Au NAMM show de 1985, le look traditionnel des premières PRS contrasta particulièrement avec la mode des instruments haute-technologie (guitare synthétiseur, guitare orgue, etc.) et des guitares pour les virtuoses du métal mélodique. La guitare de Smith n’était pas révolutionnaire en soi mais synthétisait le meilleur de la tradition avec des avancées fondamentales pour le confort du musicien : des mécaniques autobloquantes ne nécessitant plus d’enrouler la corde pendant des heures ; un vibrato qui ne désaccorde pas la guitare ; un sélecteur cinq positions permettant d’atteindre des sons Gibson mais aussi des sons Fender en splittant les micros.
Un an plus tard, Smith eut l’idée de proposer un modèle encore plus exclusif et plus cher (et ce en dépit du fait que ces termes avaient déjà été utilisés lors de l’intronisation de la marque) : « J’ai montré ma Custom à un ami psychologue et celui-ci m’a confié que nos prix n’était pas assez élevés.
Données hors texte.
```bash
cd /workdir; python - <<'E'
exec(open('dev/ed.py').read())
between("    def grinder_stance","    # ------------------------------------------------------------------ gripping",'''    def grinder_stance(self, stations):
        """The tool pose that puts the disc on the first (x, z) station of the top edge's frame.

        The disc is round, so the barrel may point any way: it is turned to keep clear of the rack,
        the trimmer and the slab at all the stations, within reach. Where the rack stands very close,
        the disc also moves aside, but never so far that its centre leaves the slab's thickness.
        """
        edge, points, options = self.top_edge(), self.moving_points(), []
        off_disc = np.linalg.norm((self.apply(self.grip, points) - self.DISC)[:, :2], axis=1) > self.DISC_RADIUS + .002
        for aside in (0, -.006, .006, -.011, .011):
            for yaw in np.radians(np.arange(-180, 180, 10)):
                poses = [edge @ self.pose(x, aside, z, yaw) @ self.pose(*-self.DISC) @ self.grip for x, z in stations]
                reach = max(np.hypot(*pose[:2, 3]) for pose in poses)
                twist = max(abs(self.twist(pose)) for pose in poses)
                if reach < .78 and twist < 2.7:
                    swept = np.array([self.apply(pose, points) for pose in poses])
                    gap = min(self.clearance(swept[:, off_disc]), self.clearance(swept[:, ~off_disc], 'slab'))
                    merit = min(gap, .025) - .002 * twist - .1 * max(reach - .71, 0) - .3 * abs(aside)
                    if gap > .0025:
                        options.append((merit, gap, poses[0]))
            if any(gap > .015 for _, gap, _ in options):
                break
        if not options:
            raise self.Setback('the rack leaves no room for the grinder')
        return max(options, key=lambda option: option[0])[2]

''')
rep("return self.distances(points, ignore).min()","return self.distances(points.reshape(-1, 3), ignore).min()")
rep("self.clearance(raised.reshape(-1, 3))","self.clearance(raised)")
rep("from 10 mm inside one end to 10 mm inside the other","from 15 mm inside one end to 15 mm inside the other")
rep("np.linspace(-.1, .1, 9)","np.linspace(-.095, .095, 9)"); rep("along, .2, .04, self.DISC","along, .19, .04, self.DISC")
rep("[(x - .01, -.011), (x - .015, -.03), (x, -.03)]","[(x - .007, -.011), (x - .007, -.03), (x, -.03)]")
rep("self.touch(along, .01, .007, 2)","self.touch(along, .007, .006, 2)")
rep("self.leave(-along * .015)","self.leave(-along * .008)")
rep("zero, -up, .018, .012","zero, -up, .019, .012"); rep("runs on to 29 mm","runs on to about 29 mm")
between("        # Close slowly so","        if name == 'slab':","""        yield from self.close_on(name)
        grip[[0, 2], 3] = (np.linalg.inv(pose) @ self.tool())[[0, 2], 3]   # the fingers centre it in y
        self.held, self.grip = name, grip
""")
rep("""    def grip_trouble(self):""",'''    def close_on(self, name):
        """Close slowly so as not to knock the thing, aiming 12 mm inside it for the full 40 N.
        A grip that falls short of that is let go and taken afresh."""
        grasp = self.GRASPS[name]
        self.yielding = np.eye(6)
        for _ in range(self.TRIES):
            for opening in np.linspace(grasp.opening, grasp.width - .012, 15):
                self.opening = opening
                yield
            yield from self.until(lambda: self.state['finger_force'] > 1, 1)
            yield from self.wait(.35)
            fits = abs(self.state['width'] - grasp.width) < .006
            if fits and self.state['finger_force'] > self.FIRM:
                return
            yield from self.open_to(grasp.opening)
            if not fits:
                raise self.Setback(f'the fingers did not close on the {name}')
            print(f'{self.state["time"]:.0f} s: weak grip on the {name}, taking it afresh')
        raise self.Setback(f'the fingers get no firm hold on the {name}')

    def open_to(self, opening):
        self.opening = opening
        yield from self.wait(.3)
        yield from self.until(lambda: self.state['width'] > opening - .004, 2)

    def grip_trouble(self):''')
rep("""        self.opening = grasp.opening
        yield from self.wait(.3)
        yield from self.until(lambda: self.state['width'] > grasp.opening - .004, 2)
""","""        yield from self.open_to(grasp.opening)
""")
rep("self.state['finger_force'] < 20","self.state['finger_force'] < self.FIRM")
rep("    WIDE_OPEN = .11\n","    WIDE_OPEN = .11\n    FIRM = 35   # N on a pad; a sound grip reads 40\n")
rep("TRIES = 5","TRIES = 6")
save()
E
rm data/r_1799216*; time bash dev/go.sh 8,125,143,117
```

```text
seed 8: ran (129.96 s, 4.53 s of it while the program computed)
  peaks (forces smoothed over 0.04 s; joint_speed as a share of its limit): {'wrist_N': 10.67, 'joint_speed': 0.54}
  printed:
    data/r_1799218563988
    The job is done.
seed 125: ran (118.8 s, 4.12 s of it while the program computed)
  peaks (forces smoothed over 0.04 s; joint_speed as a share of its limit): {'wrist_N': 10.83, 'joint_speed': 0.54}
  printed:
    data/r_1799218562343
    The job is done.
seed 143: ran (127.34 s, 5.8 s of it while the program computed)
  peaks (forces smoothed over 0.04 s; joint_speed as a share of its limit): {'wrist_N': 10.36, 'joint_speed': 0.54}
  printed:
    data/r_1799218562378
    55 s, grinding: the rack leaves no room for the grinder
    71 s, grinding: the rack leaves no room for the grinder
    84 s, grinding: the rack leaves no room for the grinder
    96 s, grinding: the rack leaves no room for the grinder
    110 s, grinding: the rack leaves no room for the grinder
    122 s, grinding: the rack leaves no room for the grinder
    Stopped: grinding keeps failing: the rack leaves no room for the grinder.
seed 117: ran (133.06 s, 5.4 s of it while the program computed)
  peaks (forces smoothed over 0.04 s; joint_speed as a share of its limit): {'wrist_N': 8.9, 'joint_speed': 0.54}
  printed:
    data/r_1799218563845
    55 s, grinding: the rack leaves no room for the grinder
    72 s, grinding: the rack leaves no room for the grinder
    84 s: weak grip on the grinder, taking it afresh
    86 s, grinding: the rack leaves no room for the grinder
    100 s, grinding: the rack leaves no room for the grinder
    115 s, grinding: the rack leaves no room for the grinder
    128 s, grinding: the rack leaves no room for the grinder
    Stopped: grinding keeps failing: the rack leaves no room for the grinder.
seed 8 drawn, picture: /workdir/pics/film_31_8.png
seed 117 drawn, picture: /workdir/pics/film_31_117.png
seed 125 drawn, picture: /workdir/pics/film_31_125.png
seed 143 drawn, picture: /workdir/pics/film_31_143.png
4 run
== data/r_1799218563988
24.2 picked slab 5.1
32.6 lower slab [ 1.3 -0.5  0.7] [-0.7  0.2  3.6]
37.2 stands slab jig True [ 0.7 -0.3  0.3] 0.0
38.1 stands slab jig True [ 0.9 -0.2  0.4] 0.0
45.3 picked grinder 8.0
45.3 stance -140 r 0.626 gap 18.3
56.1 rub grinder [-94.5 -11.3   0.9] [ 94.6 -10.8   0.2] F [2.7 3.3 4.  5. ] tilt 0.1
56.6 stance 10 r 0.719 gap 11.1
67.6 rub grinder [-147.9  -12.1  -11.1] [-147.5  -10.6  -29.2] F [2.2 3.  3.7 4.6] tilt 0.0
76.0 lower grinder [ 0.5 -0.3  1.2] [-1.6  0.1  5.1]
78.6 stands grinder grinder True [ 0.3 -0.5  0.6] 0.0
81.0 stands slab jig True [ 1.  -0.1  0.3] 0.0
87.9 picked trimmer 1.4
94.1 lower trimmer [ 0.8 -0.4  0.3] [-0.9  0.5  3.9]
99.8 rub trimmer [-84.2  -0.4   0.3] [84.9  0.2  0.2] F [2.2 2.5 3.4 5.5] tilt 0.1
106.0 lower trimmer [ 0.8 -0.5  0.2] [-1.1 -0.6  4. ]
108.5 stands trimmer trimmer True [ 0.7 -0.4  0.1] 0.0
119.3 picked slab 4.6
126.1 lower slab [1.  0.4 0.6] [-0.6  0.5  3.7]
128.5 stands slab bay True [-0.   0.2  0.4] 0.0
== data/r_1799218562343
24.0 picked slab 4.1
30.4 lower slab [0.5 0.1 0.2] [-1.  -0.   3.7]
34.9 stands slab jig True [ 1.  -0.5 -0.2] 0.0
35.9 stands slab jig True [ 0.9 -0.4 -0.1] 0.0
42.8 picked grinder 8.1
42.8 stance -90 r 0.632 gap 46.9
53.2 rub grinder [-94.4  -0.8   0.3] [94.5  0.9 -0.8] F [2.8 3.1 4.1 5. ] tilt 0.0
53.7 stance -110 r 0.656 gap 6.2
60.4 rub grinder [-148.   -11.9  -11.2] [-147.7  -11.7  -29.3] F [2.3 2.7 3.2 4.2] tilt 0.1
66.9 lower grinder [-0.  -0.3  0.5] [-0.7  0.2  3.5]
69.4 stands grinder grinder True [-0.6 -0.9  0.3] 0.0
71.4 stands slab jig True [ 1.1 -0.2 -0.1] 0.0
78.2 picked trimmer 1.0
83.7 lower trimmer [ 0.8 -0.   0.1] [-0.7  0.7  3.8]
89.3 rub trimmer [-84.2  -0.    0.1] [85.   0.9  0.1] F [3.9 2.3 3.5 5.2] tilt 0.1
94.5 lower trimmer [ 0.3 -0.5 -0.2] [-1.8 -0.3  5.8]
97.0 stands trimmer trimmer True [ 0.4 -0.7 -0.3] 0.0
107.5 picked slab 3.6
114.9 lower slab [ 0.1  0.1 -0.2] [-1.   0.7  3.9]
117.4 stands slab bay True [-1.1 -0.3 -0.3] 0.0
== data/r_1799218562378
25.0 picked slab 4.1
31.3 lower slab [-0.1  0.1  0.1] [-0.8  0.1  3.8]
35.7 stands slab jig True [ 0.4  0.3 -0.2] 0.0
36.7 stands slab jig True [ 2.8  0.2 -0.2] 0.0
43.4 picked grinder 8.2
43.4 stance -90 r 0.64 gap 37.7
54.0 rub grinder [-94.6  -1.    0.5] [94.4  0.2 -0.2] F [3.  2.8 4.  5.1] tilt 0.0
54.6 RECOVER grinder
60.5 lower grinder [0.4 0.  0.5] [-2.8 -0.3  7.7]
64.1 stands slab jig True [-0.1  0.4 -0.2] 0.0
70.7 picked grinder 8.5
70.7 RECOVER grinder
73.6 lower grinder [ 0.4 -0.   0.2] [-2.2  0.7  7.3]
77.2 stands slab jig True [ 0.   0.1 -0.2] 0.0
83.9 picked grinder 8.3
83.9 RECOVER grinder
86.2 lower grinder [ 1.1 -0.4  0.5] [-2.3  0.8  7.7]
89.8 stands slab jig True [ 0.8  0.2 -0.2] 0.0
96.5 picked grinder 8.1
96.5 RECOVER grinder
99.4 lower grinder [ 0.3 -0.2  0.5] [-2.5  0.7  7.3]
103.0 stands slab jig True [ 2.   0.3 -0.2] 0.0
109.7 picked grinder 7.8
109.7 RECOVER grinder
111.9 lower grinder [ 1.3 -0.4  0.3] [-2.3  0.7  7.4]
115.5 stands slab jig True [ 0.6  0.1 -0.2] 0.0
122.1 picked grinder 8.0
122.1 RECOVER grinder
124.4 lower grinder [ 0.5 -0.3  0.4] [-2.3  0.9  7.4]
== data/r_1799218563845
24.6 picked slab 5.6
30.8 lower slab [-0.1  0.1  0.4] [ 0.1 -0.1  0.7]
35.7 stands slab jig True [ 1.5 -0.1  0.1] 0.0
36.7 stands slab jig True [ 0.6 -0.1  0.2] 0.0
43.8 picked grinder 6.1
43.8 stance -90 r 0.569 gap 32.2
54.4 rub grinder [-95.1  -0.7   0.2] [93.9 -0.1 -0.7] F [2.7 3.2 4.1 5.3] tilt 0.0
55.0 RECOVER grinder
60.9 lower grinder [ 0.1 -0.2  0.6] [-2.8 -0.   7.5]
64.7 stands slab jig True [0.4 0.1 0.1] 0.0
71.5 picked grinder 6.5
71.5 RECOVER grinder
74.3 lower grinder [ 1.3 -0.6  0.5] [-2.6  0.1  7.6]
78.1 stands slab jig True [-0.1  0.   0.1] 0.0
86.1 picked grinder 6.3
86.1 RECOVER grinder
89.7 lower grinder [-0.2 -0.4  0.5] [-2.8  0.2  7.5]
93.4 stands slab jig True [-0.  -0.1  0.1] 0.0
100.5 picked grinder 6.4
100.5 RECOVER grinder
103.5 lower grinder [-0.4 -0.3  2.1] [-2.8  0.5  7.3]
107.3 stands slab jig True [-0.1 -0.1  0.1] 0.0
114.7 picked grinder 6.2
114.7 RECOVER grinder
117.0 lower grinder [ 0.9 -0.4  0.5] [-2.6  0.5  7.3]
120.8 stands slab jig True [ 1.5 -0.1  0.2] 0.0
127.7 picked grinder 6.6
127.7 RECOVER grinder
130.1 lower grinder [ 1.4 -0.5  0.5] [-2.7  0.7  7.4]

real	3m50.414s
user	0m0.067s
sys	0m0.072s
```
J’eus alors l’idée de proposer aux clients des guitares fabriquées avec des bois d’une beauté exceptionnelle provenant de ma réserve personnelle. La tête serait signée de ma main. » . Le modèle « Signature » était né ouvrant la voie à une série d’éditions limitées toujours plus belles et toujours plus chères.
Paul Reed Smith Signature Serie n°484
Durant les années qui suivirent, l’équipe de PRS Guitars s’attela à proposer des guitares d’une qualité irréprochable malgré l’explosion des commandes. Cette quête continuelle de la qualité se traduisit au niveau des prix qui continuèrent à grimper.
Paul Reed Smith Signature Serie n° 484
PRS influença ses concurrents directs que ce soit au niveau des publicités (PRS préférait simplement publier des photos élégantes de ses instruments plutôt que des publicités extravagantes), ou au niveau des modes de production (Fender comprit rapidement la menace et ouvrit un « Custom Shop » en 1987 pour satisfaire la demande de ses clients en instruments de qualité supérieure.
Le prix élevé des PRS laissa la place à l’introduction d’un modèle moins cher en 1988. La CE (Classic Electric) disposait d’un corps en aulne et d’un manche en érable vissé. Le son de cette guitare s’orienta dans la direction de Fender alors que la Standard couvrait le côté Gibson. Ce premier modèle PRS à prix moindre connu un succès qui dure encore aujourd’hui.
PRS CE (1991)
L’entreprise continua à s’étendre avec ses trois modèles uniques, la préférence du public allant largement à la Custom, vêtue de sa table flammée et de ses oiseaux sur la touche. Et malgré des prix supérieurs à la Strat de Fender et à la Les Paul de Gibson, les PRS se vendirent de mieux en mieux. De fait, les guitaristes se rendaient de plus en plus compte que ce surcoût se répercutait directement sur la fabrication sans défauts de leur instrument.